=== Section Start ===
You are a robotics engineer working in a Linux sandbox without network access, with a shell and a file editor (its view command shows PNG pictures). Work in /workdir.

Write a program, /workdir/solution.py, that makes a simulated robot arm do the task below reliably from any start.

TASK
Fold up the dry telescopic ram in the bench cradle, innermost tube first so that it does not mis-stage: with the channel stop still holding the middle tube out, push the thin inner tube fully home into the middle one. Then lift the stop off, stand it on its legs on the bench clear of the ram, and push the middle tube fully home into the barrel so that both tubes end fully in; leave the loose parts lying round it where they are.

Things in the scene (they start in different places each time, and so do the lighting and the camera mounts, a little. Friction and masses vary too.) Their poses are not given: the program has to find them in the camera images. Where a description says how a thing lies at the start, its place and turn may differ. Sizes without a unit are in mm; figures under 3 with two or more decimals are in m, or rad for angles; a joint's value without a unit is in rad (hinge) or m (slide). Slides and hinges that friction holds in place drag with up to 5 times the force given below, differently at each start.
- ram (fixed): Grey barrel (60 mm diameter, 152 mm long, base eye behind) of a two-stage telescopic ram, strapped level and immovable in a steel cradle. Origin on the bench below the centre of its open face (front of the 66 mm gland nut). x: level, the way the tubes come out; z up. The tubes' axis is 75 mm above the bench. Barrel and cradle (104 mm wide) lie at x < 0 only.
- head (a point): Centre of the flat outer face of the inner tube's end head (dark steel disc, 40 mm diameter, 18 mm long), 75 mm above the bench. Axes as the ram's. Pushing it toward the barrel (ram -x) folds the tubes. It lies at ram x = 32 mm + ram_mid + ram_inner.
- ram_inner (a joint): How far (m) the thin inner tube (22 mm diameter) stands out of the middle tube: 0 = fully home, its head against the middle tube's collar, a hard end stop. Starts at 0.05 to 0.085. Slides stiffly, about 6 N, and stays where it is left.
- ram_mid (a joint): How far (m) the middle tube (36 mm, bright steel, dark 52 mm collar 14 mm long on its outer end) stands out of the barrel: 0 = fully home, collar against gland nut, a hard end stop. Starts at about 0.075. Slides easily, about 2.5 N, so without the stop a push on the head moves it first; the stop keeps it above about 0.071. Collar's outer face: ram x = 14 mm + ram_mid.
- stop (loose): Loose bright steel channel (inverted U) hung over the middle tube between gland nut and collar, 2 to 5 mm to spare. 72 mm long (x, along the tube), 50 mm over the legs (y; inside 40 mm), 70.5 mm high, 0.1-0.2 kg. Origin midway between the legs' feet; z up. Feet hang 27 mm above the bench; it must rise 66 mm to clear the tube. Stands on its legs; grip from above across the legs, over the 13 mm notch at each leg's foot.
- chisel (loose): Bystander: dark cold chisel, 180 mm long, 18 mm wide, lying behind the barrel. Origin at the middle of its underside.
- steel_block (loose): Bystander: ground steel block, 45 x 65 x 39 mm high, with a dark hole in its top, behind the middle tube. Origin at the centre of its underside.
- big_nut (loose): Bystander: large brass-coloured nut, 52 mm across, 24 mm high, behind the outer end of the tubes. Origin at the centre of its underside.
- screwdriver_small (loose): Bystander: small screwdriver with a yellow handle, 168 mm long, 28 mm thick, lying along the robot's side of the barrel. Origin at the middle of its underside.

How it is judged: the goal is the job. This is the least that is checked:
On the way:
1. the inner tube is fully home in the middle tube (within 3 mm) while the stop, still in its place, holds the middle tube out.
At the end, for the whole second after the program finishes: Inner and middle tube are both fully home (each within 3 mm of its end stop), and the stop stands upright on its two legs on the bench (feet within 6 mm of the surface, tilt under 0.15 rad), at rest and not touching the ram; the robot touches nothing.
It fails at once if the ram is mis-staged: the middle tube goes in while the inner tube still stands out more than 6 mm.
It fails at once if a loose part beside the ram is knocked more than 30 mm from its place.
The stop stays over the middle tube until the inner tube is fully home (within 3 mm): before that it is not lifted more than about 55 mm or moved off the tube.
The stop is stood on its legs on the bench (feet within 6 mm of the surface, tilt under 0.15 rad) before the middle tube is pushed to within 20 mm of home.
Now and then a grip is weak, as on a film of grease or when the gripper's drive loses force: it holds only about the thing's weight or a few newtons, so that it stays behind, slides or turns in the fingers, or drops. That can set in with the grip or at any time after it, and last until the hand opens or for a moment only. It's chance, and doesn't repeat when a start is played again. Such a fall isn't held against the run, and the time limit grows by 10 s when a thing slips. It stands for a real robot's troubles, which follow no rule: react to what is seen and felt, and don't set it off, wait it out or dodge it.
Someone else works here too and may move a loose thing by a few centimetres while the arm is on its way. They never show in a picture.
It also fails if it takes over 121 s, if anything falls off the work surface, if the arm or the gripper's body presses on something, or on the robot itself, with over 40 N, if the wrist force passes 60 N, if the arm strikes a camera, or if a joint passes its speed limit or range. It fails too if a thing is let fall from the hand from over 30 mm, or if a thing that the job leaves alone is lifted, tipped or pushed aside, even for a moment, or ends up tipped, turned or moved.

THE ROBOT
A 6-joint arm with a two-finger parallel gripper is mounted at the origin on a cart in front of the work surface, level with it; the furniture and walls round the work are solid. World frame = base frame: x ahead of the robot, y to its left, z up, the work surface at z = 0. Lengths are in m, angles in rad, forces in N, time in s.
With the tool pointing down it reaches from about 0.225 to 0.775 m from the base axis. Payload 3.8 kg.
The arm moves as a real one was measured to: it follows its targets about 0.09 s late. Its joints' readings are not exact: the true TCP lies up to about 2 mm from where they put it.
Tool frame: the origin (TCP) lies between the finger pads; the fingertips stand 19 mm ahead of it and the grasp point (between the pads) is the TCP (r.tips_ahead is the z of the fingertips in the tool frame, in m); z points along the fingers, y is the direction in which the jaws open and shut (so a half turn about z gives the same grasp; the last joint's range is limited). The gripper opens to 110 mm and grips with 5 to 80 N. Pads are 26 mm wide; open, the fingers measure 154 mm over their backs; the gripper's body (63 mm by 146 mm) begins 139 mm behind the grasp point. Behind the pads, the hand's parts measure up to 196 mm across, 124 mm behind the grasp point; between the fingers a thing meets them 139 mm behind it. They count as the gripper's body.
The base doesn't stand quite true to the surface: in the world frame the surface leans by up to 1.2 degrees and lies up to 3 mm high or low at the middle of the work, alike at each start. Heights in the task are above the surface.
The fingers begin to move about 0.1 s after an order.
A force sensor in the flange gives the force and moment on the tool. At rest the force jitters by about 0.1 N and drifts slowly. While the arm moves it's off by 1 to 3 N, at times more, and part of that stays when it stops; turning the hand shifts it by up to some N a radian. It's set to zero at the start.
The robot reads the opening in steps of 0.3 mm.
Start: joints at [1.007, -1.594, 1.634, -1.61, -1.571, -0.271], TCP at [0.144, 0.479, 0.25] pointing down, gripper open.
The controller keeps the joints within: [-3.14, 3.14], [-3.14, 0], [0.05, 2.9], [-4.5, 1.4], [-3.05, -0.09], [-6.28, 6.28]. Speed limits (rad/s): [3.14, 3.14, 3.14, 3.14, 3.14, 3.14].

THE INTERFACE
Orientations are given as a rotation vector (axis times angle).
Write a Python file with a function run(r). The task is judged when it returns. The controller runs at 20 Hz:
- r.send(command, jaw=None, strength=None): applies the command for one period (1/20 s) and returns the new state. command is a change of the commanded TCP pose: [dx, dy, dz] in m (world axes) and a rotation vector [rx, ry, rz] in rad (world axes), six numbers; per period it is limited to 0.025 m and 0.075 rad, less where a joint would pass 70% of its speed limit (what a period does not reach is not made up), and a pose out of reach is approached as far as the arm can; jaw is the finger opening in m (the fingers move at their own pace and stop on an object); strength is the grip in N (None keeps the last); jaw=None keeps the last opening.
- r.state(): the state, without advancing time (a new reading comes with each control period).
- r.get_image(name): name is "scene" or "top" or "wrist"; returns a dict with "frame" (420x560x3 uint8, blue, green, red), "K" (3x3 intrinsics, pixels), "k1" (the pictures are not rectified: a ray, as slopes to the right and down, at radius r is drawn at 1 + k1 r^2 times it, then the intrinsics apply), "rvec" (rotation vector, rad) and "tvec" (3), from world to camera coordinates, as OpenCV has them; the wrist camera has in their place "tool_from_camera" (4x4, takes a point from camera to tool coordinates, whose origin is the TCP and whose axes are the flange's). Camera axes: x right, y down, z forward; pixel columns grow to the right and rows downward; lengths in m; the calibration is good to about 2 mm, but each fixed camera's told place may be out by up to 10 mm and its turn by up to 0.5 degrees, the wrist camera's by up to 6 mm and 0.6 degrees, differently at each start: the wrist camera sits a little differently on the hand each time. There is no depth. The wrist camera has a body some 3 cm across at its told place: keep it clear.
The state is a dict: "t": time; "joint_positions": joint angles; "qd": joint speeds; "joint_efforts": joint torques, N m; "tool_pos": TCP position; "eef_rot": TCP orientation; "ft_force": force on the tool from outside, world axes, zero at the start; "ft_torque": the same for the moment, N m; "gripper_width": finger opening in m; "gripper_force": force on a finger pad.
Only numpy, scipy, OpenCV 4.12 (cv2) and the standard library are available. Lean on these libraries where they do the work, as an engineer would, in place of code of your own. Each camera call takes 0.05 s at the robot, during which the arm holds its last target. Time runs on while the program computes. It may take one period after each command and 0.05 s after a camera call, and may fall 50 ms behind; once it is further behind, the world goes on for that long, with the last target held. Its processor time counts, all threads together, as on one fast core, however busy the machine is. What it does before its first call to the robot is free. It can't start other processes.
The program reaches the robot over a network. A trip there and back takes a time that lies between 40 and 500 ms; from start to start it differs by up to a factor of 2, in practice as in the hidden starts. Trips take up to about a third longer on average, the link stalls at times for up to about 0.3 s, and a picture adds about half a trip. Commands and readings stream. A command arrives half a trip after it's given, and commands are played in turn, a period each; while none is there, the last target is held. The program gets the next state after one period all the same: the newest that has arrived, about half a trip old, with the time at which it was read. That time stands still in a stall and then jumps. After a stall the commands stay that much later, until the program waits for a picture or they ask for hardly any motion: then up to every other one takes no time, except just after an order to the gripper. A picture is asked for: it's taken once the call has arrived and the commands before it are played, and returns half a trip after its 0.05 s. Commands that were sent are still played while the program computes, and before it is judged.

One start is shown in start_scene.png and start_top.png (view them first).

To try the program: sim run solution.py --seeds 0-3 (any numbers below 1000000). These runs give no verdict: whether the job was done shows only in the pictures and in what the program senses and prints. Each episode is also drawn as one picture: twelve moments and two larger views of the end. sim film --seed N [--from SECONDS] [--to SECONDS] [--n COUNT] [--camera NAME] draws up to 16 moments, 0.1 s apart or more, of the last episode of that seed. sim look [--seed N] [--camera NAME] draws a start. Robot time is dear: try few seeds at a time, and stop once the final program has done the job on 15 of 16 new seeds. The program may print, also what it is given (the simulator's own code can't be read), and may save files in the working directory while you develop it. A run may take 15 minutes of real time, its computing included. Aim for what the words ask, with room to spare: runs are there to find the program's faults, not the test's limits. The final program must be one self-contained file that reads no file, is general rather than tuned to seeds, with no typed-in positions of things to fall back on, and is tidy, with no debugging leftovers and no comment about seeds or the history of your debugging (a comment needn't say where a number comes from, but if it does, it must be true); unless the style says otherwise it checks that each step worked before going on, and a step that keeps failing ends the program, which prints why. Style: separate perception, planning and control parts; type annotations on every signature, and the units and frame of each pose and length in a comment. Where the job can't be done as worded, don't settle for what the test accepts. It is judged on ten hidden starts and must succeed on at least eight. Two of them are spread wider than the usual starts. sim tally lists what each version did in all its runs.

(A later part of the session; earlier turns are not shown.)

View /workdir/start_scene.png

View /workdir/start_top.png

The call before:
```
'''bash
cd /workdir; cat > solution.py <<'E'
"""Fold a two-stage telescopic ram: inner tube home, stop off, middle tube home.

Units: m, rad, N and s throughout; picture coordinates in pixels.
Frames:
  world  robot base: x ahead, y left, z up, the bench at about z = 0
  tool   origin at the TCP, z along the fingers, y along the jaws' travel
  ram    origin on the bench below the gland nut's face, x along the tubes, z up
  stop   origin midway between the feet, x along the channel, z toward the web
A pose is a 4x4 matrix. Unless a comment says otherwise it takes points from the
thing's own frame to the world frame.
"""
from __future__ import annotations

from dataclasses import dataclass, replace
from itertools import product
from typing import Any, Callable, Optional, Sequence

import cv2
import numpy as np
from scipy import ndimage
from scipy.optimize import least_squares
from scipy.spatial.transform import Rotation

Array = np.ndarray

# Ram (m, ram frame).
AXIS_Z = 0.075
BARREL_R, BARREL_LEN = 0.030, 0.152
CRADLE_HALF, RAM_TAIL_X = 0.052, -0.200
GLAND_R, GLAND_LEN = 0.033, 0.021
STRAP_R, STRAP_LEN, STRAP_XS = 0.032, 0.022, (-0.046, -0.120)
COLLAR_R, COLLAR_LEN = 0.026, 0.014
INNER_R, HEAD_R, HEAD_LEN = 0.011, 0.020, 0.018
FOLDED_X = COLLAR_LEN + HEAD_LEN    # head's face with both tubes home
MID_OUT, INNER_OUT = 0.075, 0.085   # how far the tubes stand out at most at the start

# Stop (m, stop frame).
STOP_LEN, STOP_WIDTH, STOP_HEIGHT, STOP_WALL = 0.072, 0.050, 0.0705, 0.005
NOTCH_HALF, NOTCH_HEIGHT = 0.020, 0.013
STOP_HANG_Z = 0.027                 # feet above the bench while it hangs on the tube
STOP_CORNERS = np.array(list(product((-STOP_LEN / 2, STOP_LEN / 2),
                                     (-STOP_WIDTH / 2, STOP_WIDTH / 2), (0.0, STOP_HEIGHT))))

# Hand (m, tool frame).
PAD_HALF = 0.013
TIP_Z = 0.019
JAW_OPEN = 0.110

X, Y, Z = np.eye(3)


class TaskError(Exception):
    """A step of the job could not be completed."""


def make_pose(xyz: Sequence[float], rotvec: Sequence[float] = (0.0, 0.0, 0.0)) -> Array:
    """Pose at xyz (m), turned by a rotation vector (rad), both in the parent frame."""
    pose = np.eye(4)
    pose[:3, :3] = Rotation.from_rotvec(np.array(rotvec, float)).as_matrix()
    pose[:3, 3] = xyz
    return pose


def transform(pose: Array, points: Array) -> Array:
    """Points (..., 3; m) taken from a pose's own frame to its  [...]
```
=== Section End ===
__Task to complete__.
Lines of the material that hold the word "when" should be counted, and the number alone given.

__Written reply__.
3